Y así el Monoloro (con la sinergía proporcionada por la televisión y la radio) era sin duda la capital de la ilusión familiar, un crillo bastión de sueños que se deslizaba por las ondas mediáticas. Yuyo, corazón y cuerpo peludo, convertido en estrella de televisión, llevaba a la pantalla un pedacito de lo que hacía en su show en vivo en el parque, seduciendo como todo un entertainer, logrando lo que todo buen anuncio logra: el deseo de los televidentes de estar ahí, de ver, de tocar. Yuyo was the real thing. En un universo de cuatro canales televisivos en el que las estaciones terminaban su programación a medianoche con los himnos, tenía que haber lugares, estructuras, realidades fuera de toda máquina rectangular en las que se veía los muñequitos mañaneros para darle forma a una diversión casi humana, al menos viva. Yuyo era lo vivo en una realidad de plásticas Barbies y GI Joes.

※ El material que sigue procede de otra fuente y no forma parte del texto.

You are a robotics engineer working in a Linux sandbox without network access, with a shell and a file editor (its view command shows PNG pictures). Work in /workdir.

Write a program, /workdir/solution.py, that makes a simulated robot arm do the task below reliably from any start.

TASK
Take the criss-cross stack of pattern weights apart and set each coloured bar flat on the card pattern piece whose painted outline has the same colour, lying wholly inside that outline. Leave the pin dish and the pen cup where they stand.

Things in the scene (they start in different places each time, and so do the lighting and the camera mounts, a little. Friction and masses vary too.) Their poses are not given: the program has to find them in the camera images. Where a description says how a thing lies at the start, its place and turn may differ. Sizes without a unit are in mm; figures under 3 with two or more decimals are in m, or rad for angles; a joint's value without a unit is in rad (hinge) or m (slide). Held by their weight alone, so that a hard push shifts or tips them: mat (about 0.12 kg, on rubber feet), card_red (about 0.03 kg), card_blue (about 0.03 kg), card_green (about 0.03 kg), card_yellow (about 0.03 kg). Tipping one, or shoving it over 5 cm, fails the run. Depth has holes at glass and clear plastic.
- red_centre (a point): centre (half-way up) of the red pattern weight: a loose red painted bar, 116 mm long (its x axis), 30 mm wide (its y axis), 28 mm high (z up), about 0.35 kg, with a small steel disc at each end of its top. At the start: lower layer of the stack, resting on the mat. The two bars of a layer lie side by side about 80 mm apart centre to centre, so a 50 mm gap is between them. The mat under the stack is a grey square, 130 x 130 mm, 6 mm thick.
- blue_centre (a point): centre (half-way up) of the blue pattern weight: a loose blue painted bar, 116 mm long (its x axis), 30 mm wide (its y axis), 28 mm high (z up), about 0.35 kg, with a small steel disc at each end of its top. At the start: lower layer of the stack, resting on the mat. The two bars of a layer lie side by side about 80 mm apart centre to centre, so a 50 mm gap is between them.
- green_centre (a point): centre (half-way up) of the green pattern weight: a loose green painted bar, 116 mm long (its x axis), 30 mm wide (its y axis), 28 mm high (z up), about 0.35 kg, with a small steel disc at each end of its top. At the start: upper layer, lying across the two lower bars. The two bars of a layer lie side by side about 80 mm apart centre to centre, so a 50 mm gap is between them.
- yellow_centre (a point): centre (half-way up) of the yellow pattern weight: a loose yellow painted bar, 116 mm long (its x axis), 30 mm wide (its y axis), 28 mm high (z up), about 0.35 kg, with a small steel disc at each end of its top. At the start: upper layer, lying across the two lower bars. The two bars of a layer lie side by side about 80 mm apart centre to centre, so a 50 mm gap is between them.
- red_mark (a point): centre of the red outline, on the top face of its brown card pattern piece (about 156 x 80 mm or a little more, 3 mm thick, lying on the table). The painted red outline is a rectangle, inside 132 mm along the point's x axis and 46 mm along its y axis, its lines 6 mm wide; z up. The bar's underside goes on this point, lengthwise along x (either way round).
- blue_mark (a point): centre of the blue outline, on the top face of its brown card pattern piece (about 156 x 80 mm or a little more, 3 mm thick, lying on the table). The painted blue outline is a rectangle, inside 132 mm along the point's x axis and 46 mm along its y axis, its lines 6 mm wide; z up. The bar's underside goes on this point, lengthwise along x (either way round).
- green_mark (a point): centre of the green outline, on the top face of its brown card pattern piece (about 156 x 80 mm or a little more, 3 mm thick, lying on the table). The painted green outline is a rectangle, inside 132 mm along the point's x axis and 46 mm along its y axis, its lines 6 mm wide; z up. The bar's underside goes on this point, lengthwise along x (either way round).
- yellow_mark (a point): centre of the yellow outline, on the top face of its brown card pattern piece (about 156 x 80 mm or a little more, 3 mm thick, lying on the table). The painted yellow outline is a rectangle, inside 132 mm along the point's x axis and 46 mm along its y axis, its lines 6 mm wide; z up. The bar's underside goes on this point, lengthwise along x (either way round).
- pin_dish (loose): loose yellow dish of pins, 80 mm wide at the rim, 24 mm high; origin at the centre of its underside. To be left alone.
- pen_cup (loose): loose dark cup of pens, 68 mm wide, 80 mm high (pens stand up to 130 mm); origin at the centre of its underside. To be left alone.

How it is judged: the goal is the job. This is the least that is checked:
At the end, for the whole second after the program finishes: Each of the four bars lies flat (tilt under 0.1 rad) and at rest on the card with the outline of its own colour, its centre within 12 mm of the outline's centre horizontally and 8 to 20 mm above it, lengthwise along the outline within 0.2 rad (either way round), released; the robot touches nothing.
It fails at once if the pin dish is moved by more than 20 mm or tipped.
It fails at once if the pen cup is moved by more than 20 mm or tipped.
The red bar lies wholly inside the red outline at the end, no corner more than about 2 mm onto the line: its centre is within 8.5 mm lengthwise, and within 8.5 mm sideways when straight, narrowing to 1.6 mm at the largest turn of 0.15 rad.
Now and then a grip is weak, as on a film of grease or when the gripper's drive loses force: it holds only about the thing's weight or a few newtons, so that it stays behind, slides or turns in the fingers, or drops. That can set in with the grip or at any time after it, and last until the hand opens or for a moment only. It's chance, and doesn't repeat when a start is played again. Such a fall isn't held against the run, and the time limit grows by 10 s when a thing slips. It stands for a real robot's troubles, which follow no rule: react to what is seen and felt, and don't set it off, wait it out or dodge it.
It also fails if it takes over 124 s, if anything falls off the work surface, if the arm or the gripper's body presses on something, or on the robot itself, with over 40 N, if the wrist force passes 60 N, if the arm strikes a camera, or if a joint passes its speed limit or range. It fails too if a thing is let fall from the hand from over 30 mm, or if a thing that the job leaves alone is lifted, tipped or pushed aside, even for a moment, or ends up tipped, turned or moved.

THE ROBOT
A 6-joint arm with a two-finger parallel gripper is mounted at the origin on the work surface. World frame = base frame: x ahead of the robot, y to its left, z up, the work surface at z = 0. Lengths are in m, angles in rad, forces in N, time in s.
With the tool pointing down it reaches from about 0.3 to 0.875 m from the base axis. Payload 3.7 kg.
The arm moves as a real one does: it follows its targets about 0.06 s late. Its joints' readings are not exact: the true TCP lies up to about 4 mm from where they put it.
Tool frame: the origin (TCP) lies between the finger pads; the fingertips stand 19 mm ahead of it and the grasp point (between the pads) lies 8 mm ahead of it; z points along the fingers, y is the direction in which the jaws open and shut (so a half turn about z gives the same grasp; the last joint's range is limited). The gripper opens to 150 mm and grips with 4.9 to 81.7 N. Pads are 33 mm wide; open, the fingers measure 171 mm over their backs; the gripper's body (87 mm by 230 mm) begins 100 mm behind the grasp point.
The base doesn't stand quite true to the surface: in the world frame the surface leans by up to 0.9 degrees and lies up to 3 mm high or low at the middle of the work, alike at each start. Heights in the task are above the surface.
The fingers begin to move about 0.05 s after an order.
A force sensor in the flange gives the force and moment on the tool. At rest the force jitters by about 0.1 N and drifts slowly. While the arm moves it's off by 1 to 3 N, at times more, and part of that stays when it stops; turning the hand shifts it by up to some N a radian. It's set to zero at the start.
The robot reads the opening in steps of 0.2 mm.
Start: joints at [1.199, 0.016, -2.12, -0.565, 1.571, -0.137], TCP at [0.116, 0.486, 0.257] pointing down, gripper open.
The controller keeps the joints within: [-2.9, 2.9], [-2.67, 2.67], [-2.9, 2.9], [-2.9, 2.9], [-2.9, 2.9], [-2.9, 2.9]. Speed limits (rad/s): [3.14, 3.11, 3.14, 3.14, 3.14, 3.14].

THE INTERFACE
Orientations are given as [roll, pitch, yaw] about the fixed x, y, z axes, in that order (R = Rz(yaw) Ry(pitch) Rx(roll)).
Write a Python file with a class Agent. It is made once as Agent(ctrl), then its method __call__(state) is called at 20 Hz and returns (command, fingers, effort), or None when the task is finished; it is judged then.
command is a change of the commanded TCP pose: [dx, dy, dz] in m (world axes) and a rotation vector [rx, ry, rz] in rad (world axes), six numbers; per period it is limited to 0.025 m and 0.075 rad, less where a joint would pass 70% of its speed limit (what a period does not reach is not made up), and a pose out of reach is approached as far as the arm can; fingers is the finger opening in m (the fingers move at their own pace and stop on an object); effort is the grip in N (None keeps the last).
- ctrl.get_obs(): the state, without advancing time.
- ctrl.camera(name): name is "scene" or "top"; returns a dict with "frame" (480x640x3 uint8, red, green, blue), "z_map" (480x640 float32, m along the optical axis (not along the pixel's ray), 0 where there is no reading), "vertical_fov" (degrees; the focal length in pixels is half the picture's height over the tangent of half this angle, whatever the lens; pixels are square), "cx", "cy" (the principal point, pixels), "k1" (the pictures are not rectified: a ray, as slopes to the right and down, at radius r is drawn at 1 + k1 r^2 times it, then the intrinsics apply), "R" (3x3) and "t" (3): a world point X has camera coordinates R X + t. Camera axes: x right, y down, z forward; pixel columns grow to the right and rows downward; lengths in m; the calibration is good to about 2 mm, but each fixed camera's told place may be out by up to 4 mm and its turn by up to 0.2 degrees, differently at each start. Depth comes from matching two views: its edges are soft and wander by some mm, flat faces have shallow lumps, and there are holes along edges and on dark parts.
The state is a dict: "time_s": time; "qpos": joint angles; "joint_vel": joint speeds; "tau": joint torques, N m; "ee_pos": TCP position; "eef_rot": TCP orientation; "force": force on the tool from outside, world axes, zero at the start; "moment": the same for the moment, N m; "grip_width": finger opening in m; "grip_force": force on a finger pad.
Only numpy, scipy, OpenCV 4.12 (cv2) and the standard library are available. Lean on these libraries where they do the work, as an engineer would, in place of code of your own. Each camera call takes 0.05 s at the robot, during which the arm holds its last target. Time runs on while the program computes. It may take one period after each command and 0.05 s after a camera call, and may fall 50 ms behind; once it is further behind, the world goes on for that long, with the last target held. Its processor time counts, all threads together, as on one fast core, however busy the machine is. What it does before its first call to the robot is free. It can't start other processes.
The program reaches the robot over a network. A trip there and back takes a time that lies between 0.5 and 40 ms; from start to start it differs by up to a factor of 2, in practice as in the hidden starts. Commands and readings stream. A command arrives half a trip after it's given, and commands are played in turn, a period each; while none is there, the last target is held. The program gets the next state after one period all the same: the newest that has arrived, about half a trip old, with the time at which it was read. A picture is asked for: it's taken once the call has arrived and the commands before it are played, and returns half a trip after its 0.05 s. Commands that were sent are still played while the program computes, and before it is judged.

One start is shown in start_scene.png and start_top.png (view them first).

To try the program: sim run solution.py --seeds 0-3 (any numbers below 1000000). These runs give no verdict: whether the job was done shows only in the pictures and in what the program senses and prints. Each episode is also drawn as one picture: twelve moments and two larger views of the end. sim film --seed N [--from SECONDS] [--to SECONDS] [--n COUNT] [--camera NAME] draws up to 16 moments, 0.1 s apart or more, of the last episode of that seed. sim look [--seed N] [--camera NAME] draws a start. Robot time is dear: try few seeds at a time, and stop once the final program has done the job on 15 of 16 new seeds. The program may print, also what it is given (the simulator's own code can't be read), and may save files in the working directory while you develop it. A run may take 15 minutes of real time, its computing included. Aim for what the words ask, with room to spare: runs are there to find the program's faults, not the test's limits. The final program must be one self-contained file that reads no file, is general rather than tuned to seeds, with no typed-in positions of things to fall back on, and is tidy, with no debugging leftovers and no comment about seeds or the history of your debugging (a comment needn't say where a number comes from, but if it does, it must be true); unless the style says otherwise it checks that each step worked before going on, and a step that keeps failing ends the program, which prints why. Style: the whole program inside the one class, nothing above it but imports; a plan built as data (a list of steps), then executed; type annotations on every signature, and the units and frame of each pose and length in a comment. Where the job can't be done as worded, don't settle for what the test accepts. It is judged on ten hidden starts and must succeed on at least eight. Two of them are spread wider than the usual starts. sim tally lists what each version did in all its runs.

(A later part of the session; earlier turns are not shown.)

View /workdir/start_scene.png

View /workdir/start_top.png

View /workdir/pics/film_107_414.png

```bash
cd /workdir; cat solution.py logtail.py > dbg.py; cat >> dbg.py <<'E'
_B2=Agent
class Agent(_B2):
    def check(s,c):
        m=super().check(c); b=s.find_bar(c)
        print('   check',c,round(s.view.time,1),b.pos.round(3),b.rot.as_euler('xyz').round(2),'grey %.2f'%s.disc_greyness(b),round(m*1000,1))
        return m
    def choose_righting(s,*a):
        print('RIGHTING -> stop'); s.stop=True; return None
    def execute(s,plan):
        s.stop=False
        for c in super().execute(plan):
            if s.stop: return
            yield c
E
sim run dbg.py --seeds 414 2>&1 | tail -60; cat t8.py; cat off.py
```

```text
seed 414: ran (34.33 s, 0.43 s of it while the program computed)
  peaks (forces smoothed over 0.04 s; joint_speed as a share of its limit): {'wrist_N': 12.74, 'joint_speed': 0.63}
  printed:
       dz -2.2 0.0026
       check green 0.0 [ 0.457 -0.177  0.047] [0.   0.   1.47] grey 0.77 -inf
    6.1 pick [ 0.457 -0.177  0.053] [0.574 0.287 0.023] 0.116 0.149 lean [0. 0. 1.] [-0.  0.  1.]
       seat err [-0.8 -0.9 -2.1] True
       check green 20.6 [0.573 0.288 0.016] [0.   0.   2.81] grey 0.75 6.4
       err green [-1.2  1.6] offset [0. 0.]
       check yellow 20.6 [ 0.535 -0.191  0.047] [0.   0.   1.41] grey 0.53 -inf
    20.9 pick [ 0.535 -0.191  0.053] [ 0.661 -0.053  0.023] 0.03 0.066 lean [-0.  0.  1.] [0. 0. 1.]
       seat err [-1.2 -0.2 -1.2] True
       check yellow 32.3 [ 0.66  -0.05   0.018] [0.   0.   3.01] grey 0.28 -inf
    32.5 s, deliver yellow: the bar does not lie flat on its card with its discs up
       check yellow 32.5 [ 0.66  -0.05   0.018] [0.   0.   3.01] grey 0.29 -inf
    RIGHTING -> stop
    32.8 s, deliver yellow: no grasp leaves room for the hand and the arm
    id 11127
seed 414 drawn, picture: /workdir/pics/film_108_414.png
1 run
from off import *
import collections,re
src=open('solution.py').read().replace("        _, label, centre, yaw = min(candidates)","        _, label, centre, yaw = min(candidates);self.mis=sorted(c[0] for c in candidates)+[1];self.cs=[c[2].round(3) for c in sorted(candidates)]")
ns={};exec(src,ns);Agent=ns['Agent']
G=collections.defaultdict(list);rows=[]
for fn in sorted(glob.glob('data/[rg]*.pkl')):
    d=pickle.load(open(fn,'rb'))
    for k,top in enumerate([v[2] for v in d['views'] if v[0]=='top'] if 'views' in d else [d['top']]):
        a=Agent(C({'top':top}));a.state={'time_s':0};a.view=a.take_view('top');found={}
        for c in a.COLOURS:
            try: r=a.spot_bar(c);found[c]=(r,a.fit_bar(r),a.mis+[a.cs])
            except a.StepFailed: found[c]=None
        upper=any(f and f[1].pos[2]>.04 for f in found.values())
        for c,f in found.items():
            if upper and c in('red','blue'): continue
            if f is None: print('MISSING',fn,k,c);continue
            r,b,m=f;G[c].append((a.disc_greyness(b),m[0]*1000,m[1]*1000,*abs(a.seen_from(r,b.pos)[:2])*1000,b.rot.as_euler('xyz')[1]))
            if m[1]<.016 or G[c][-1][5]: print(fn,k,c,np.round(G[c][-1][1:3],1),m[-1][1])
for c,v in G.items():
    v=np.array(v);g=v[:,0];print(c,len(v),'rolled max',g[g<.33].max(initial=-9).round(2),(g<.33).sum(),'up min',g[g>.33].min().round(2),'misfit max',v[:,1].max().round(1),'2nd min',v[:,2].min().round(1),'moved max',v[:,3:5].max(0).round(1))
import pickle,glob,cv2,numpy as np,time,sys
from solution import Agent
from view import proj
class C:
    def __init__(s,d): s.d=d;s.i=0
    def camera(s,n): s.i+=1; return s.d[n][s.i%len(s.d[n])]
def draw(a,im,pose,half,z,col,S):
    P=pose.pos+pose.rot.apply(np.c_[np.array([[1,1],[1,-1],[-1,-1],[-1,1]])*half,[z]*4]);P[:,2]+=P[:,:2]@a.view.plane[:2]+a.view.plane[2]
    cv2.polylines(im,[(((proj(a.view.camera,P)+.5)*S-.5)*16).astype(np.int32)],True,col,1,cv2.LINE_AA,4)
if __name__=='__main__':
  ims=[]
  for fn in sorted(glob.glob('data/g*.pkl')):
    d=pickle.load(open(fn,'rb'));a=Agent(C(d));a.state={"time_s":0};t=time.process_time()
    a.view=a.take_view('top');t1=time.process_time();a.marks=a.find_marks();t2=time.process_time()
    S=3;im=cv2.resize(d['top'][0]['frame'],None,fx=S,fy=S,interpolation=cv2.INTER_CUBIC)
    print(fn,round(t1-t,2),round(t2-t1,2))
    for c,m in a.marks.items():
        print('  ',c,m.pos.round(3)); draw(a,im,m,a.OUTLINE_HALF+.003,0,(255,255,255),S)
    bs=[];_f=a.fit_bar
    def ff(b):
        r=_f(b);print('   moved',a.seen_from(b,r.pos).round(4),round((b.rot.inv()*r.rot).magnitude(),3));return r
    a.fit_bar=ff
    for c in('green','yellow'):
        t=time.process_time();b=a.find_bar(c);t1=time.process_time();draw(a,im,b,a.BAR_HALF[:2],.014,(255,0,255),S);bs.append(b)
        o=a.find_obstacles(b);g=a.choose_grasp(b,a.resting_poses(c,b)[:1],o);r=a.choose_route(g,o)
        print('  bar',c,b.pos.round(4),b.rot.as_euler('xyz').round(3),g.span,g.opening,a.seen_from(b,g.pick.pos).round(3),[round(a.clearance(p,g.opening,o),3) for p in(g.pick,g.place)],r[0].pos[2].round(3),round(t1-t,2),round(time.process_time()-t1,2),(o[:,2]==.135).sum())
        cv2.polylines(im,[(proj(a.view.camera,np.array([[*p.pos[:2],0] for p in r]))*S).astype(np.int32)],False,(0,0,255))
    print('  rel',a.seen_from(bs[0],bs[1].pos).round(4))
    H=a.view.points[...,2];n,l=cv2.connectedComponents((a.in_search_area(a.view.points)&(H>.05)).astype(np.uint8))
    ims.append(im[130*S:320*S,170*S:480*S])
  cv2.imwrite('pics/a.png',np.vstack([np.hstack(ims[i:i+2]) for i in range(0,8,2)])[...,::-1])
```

Pero era en vivo que era más vivo. En una película Super 8 de esas que guardan como guilty pleasure casi todos los Baby Boomers, Yuyo el chiquito y juguetón corre, salta, bebe, corre en velocípedo, señala, piensa, se refresca bajo un árbol, besa y casi canta con los niños que allí acudíamos a rendir cuentas a la vida fuera de la pantalla. Corría en velocípedo más hábilmente que muchos de mis amigos. Tommy Muñiz, presente ese día, sonriente siempre en la película, celebraba ruidoso y con alegría ante las inteligentes monerías de la estrella que parecía nunca cansarse. Qué SuperMono ese SuperYuyo.
Nunca he visitado de nuevo el Barrio Barrazas de Carolina en mi vida. Yuyo – muerto hoy a los 47 años humanos (cerca de 100 años-mono) por causa de su avanzada mono-edad, de un ataque al corazón – lo puso en el mapa. Por él mucha gente sabe de su existencia. Yuyo era experto en monerías, pero monerías de las que marcan porque estructuran una manera de pensar sobre el país que se pisaba y que se organizaba en ese momento. Yuyo, bien visto, era un building block hacia una articulación de la fantasía. Ahí siempre está.

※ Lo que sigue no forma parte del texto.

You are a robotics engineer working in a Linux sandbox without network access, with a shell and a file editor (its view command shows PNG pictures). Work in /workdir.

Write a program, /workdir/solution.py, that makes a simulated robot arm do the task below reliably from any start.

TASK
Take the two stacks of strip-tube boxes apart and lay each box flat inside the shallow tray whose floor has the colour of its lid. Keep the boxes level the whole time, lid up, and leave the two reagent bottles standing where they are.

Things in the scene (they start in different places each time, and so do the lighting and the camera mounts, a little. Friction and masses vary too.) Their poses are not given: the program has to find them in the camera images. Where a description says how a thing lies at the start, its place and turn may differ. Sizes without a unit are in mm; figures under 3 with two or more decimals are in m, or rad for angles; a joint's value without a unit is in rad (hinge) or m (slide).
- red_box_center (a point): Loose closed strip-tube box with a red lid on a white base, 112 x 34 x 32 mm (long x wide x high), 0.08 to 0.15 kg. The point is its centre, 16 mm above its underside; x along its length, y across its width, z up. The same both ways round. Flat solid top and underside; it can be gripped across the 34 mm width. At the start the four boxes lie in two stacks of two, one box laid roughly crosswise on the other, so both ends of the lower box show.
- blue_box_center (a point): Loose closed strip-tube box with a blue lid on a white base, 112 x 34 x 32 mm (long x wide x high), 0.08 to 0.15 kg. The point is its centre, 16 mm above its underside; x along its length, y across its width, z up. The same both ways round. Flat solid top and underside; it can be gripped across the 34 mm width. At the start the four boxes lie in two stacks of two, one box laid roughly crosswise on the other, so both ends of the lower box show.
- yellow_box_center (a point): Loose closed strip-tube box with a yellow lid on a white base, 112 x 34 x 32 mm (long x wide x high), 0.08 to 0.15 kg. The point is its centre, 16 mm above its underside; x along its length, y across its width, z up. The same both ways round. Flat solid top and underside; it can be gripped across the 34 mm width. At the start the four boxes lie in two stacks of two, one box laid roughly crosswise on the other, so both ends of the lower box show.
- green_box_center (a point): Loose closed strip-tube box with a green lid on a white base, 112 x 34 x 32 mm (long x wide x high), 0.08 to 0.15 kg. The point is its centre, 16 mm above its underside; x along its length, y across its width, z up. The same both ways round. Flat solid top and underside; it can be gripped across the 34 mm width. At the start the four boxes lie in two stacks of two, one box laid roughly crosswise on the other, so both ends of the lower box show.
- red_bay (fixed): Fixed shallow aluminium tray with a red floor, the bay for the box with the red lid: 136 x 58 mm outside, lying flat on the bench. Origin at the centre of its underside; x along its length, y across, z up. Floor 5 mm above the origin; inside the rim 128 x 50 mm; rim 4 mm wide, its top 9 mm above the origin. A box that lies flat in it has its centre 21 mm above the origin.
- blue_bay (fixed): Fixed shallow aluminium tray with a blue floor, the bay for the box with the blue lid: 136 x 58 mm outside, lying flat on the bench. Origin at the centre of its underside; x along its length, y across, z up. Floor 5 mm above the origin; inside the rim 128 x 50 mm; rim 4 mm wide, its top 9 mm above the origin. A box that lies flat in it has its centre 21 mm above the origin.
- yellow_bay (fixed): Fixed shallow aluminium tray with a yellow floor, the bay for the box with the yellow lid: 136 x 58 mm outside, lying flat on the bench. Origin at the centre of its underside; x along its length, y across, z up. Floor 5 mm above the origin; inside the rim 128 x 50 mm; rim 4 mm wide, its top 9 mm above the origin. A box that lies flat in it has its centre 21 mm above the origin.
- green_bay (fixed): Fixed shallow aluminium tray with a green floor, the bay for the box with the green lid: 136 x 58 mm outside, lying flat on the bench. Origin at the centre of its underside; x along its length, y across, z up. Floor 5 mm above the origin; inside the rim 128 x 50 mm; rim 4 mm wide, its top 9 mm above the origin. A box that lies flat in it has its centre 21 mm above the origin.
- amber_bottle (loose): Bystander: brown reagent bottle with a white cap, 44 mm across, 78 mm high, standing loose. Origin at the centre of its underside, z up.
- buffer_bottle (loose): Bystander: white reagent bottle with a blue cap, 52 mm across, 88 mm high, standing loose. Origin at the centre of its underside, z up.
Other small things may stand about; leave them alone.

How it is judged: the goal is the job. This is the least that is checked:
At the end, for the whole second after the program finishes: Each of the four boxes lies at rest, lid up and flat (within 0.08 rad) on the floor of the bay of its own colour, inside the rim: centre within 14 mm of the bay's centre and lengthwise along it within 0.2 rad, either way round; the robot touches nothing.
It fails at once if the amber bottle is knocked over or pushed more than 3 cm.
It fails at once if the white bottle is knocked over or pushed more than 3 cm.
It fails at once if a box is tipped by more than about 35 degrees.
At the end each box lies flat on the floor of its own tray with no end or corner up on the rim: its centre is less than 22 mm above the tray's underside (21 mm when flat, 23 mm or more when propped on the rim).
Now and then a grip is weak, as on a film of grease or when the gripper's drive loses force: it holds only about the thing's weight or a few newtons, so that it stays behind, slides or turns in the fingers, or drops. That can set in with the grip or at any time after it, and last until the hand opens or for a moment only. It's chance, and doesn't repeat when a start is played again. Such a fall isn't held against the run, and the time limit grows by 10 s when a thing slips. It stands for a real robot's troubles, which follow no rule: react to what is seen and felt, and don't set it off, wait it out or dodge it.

Una actriz/periodista comenzó a llorar al comentar la noticia por una estación de radio, y ese llanto verdadero por un mono contrastaba tanto con los llantos falsos para muchos muertos recientes, para los que las banderas se pusieron a media asta, se declararon días de duelo y se organizaron rutas de adoración. Otro amigo propone un holograma para Yuyo, como el de Tupac en Coachella, y quizás, bien esta sugerencia es ya la verdad del país: Un holograma en el que la ambición y el amor se vuelcan hacia la especie que más le ha dado a la Isla. Un recordatorio de las crueldades del espacio público, de los perros asesinados y gatos tirados desde azoteas. Yuyo era adorado humanamente como humano años antes de que un hombre durmiera en prisión por la bestialidad de considerar que un perro es una bestia.
La verdad es que a su traslado al Parque de las Ciencias en Bayamón hace dos décadas se le perdió un poco el rastro. Pero en su vida casi casi cumplió el ciclo: concibió, se escapó, era listo y puesto, un Toño Bicicleta benigno y sin deseos de plagio. El alcalde de Bayamón ya tiene sus planes para el Yuyo muerto: convertirlo, dice, en un animatronix. La robótica dentro del cuerpo del animal lo eternizaría. Disecado, con vida artificial, el RoboYuyo, siempre mono y nunca monótono, entrará a la inmortalidad aunando la magia de su simpleza con la simpleza de algunas memorias y la inevitable concesión a los futuros. Yuyo enseñó a amar muchas cosas y de muchas maneras en los tiempos de la pre-cólera nacional y, aunque robotizado no habrá bananas que inspiren su ejecución, algo de su existencia perduraría, algo de lo que hoy se extraña y se llora sin que se pueda quizás detallar.